La bleuette aurait clairement pu s'y rendre aussi pour rencontrée son petit-ami ou sa petite amie ou pour devenir le nouveau chef cuisiné, ou la nouvelle femme de ménage et si on prenait les enfants très jeune pour être sur de bien les former, la nouvelle nounou ou nourrice bref il avait tant de choix possible à la raison de la présence de l'hybride à la caserne mais la valkyrie ne voyait que celle qui était parsemé de violence.

-Je m'appelle Sakuya Zasshu et ne vous inquiété pas pour ma santé Miss Zasshu je ne comptais pas faire une carrière militaire car comme vous le dite si bien ma nature ne me pousse pas à vouloir prendre part au combat.

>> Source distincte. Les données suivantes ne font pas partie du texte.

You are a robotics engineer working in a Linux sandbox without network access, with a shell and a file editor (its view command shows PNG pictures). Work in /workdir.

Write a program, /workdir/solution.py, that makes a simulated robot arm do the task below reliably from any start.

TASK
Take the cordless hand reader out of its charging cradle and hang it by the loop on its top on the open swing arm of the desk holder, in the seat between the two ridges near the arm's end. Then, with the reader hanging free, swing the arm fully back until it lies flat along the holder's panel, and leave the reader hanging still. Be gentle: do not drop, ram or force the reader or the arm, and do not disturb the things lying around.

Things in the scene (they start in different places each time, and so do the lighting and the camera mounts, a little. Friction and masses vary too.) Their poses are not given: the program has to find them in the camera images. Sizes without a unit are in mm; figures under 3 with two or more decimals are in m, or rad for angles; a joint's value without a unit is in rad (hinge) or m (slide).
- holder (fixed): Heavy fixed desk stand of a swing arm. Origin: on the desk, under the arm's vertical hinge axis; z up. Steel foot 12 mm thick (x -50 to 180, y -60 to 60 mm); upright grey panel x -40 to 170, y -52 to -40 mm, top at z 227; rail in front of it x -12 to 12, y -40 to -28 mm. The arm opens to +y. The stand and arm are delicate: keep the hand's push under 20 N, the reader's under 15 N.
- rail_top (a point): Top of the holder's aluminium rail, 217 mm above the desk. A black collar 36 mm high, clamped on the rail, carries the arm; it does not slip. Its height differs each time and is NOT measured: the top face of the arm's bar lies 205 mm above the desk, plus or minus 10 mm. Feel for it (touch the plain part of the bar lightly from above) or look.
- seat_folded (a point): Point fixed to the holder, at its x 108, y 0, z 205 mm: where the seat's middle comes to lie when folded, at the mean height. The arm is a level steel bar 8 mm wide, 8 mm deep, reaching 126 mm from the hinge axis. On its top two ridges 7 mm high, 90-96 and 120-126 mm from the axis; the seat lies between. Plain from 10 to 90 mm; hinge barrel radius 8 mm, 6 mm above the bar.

Si je suis venu c'est par pur curiosité et tenter de répondre à une question très simple : est-ce parce qu'on reçoit une formation militaire qu'on a envie de faire du mal à ses voisins ou la caserne est le lieu qui réunit des individus qui sont prédisposé à ce genre d'envie et on leur donne juste une formation leur permettant d'en faire plus que s'il n'en avait pas reçu?

C'était peut-être un peu surprenant d'avoir une raisonnement si intelligent de la part d'une personne suffisamment naïve pour confondre du bronze et de l'or mais l'hybride avait toujours était particulièrement intelligente et son type de mémoire lui permettra à long terme d'avoir une tête bien pleine.

Ce qui manquait à la demoiselle c'était pas l'intelligence mais bien la sagesse et le discernement. Des qualités qui malheureusement ne pouvait que se développer après avoir un certain vécu derrière soit.